= Switch virtual interface =

Logical layer-3 interface on a multilayer network switch

A switch virtual interface (SVI) or routed VLAN interface (RVI) is a virtual network interface that represents a logical layer-3 interface on a multilayer network switch.

VLANs divide broadcast domains in a local area network (LAN) environment. Whenever hosts in one VLAN need to communicate with hosts in another VLAN, the traffic must be routed between them. This is known as inter-VLAN routing. On layer-3 switches it is accomplished by the creation of layer-3 interfaces (SVIs).

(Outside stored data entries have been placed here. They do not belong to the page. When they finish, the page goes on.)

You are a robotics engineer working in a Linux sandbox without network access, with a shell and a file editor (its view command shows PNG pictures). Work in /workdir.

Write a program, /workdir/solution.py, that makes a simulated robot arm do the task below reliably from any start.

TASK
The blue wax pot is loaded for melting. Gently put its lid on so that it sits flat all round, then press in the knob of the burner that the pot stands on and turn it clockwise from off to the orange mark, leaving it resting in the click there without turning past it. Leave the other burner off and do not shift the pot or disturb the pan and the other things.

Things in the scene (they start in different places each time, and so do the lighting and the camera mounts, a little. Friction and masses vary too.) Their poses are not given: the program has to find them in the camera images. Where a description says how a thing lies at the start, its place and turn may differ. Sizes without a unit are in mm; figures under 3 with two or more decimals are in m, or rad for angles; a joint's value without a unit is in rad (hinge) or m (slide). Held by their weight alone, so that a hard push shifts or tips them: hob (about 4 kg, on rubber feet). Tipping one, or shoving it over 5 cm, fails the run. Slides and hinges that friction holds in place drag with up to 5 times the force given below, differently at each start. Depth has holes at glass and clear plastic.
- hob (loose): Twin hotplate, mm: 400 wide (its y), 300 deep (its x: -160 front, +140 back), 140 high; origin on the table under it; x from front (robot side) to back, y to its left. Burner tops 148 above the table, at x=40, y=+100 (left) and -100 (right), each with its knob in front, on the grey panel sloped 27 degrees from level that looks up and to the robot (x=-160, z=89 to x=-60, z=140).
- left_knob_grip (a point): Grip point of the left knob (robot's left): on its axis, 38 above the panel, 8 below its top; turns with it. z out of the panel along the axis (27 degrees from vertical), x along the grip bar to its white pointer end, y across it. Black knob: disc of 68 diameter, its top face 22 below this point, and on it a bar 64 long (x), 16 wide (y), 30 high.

An SVI is a virtual routed interface that connects a VLAN on the device to the Layer 3 router engine on the same device. Only one VLAN interface can be associated with a VLAN, but you need to configure a VLAN interface for a VLAN only when you want to route between VLANs or to provide IP host connectivity to the device through a virtual routing and forwarding (VRF) instance that is not the management VRF. When you enable VLAN interface creation, a switch creates a VLAN interface for the default VLAN (VLAN 1) to permit remote switch administration.

SVIs are generally configured for a VLAN for the following reasons:
- To allow traffic to be routed between VLANs by providing a default gateway for the VLAN.
- To provide fallback bridging (if required for non-routable protocols).
- To provide Layer 3 IP connectivity to the switch.
- To support bridging configurations and routing protocol.
- To provide an access layer - 'Routed Access' Configuration (in lieu of Spanning Tree Protocol)

Advantages include:
- Much faster than router-on-a-stick, because everything is hardware-switched and -routed.
- No need for external links from the switch to a router for routing.
- Not limited to one link. Layer 2 EtherChannels can be used between the switches to get more bandwidth.
- Latency is much lower, because it does not need to leave the switch.